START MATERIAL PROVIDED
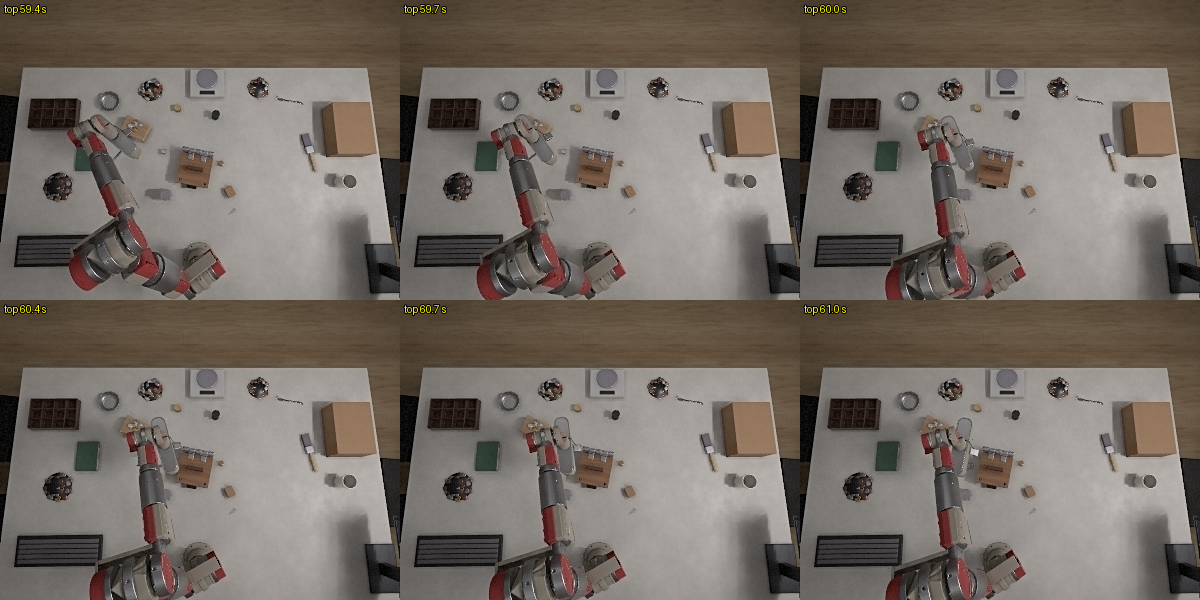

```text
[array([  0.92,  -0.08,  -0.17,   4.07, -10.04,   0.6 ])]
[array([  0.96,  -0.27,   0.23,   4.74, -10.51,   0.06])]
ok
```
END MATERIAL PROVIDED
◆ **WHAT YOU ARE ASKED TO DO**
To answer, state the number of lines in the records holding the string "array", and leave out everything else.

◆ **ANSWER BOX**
2